Special Edition

Credit costs in the euro area expected to stabilize in the wake of market rates

09/25/2025

After historic increases, lending rates for households and businesses are calming down. Should we expect a return to normal?

TRANSCRIPT

Isabelle Gounin-Levy: How are bank lending rates to households evolving in the eurozone?

Thomas Humblot: Fixed-rate loans account for around three-quarters of new loans for house purchase in the eurozone. As a result, their average rate is largely influenced by the 10-year swap rate. This 10-year swap rate is a good indicator of the cost of long-term bank funding and depends on inflation expectations and long-term policy rates. It peaked in autumn 2023, then fell with disinflation and the downward revision of the ECB's key interest rate expectations.
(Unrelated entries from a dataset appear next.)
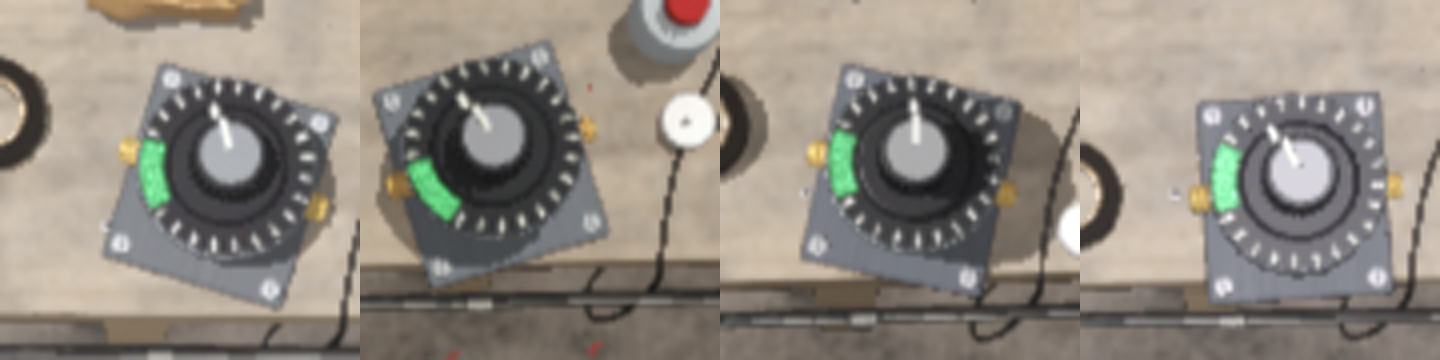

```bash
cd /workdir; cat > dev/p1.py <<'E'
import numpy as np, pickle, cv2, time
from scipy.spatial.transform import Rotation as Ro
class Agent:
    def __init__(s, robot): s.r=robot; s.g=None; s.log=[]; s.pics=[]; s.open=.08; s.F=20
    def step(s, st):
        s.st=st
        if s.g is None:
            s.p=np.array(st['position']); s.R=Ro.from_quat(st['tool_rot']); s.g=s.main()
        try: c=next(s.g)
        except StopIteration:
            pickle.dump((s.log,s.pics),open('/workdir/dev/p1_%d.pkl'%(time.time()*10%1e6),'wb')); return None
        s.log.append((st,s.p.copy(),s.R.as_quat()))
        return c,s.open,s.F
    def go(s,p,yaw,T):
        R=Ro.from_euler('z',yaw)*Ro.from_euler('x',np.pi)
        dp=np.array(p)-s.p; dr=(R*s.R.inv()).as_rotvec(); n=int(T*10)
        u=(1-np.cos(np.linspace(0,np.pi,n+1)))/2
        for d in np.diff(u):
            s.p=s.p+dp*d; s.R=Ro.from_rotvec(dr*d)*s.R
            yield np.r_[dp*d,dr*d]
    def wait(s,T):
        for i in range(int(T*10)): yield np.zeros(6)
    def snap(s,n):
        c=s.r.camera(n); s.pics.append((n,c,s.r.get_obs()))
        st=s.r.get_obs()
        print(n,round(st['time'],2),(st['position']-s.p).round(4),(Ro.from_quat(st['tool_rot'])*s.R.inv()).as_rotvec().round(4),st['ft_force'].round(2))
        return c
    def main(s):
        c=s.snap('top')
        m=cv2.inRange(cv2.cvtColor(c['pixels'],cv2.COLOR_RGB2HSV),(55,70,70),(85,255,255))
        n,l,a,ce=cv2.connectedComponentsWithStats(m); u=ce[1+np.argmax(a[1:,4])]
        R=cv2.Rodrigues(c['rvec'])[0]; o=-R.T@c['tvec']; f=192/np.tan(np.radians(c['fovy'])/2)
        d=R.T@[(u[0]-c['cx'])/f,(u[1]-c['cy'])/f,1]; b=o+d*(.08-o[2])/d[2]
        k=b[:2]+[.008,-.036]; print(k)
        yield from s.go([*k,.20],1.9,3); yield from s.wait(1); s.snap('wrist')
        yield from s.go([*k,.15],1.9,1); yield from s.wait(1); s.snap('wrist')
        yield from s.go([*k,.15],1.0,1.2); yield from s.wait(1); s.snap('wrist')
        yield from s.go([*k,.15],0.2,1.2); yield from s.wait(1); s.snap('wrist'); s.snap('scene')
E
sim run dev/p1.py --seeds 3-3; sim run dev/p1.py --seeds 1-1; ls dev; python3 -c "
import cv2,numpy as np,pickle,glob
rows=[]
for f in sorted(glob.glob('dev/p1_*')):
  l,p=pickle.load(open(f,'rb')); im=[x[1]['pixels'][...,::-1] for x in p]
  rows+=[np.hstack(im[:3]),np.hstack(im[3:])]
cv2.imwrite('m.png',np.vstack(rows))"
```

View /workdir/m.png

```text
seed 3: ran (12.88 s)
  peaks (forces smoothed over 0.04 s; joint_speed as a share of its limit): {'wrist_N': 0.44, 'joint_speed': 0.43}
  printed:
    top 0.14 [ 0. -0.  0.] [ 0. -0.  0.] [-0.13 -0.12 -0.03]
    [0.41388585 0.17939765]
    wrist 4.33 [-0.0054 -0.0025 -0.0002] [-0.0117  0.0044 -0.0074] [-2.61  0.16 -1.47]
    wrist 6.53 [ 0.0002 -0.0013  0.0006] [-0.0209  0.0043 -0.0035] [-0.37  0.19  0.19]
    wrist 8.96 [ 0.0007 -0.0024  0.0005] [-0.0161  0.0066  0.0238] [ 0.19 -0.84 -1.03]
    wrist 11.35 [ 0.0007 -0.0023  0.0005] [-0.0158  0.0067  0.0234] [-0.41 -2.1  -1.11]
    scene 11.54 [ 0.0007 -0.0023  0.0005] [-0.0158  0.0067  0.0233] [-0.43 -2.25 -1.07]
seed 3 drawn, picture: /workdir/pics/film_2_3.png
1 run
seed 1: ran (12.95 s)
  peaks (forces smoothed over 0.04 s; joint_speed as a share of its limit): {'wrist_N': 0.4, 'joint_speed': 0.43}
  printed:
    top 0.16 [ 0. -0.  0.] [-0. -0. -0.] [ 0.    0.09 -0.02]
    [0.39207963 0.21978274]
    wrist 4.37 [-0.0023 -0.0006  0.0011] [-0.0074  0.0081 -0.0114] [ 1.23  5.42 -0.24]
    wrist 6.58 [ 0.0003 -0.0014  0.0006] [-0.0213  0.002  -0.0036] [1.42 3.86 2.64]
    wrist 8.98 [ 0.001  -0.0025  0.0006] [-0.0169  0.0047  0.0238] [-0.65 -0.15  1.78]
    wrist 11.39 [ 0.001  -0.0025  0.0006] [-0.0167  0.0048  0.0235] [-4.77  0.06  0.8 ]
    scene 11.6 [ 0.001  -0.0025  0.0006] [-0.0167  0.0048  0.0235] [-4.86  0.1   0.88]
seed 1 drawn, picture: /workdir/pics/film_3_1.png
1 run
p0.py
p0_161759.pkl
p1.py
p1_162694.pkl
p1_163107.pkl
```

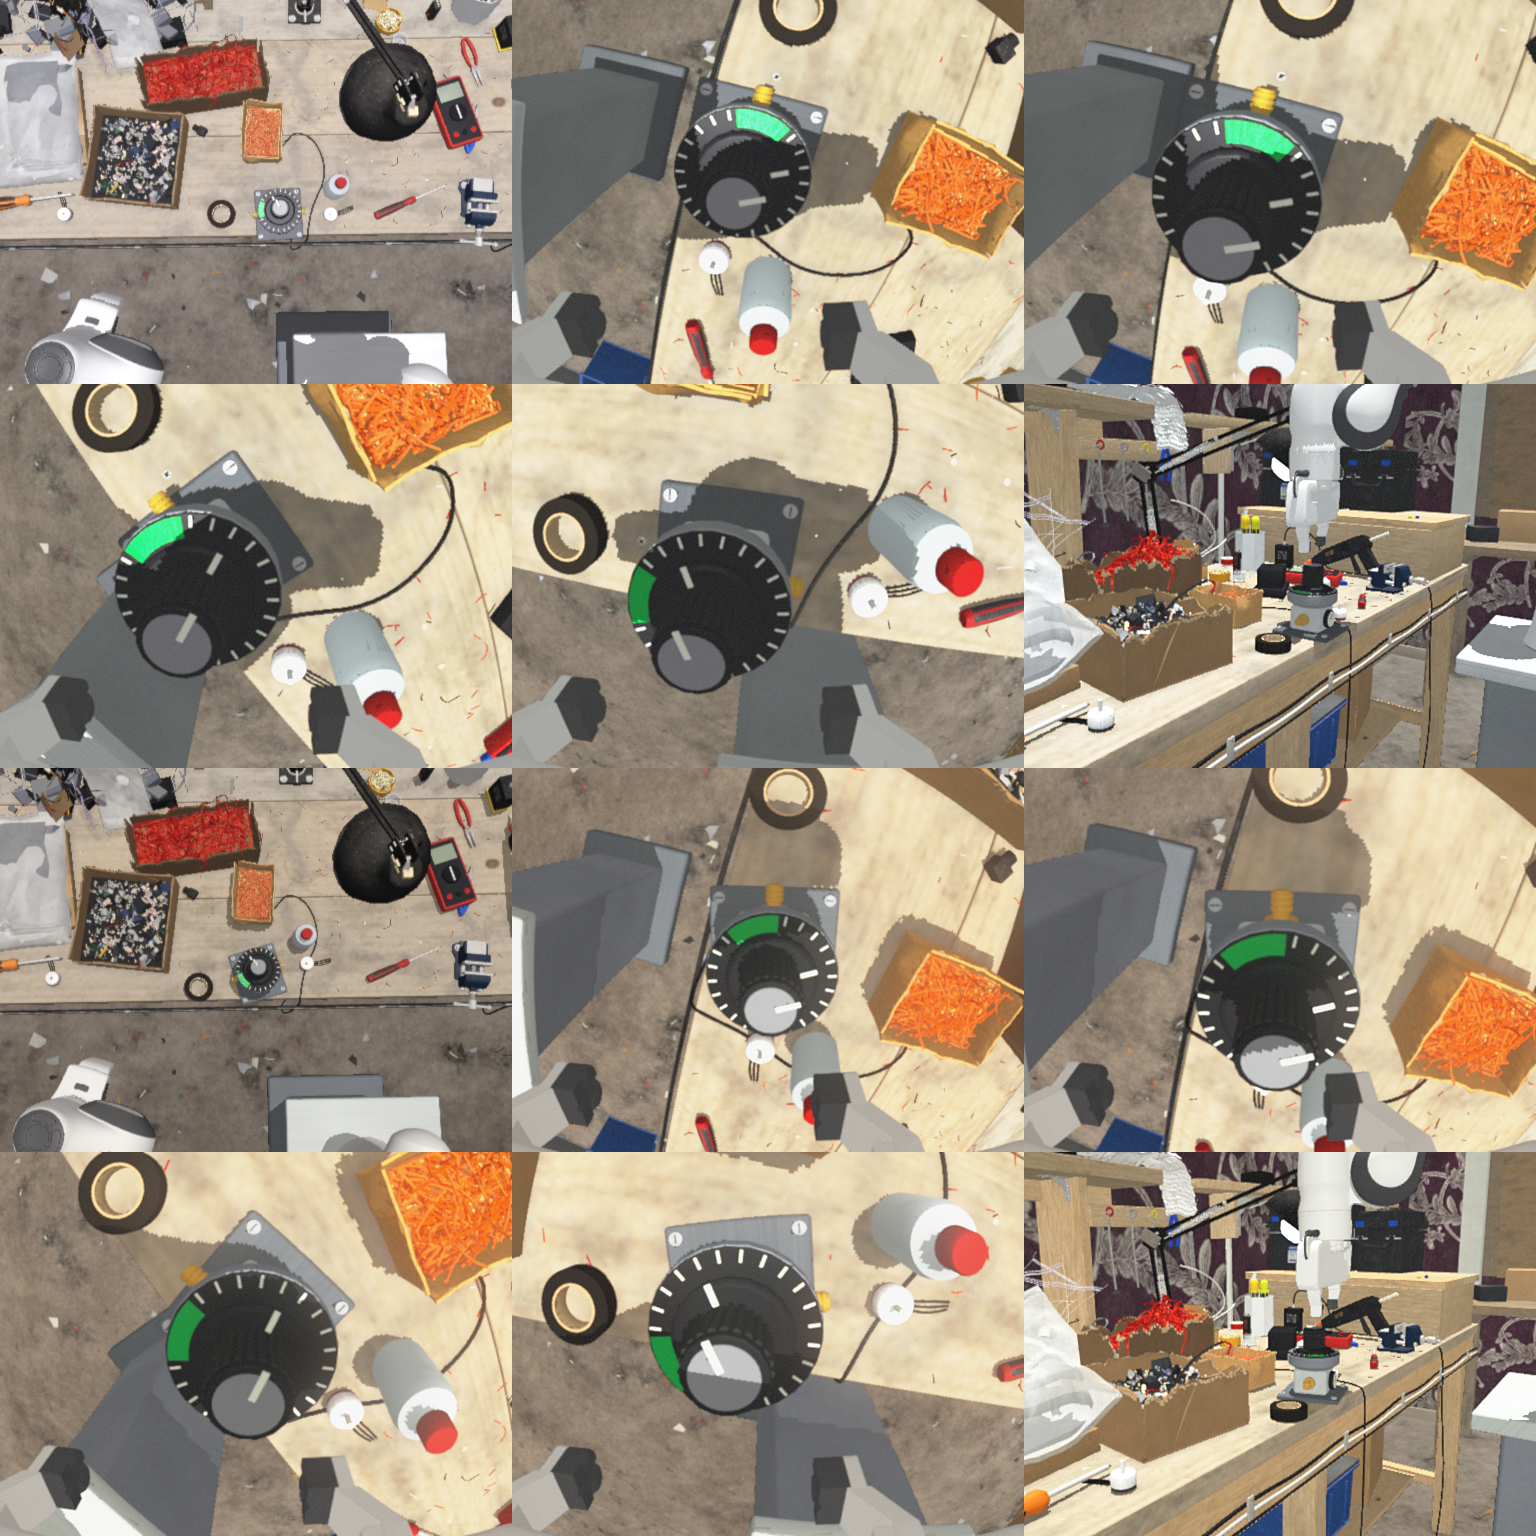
It has been trading in a range of 2.30% to 2.60% since spring 2024. These developments have been reflected, with a slight lag, in the average rate of housing loans. After peaking at 4.06% in November 2023, it fell sharply until February 2025 (3.33%) and then stabilised around that level, standing at precisely 3.28% in July 2025 according to the latest figures published by the ECB.

Consumer loan rates, for their part, are more dependent on short-term interest rates. They fell slightly, from around 8% in January 2024 to 7.46% in July 2025, but much less sharply than market rates. This is because they incorporate a risk premium that remains relatively high in an uncertain economic environment.

Isabelle Gounin-Levy: And what about loans to businesses?

Thomas Humblot: In July 2025, loans to non-financial corporations with a reference rate of three months or less accounted for 60% of new lending, and as much as 80% if the maturity is extended to one year. As a result, business loans are, on average, more dependent on short-term market rates than on long-term rates. In line with the latter, after peaking at 5.78% in November 2023, they fell until July 2025 to 3.52%.

Isabelle Gounin-Levy: How do you see the cost of credit for households and businesses evolving over the coming quarters?

Thomas Humblot: In our scenario, key interest rates are expected to stabilise at their current levels at least until autumn 2026. The moderate rise in some 10-year sovereign rates that we anticipate masks a relative stability in key interest rate expectations and in the 10-year swap rate. Such moderate increase also stems from an assumption of widening swap spreads, which measure the difference between sovereign rates and the swap rate. As a result, credit conditions for households and businesses are expected to remain fairly close to current levels over the next few quarters, based on these underlying assumptions.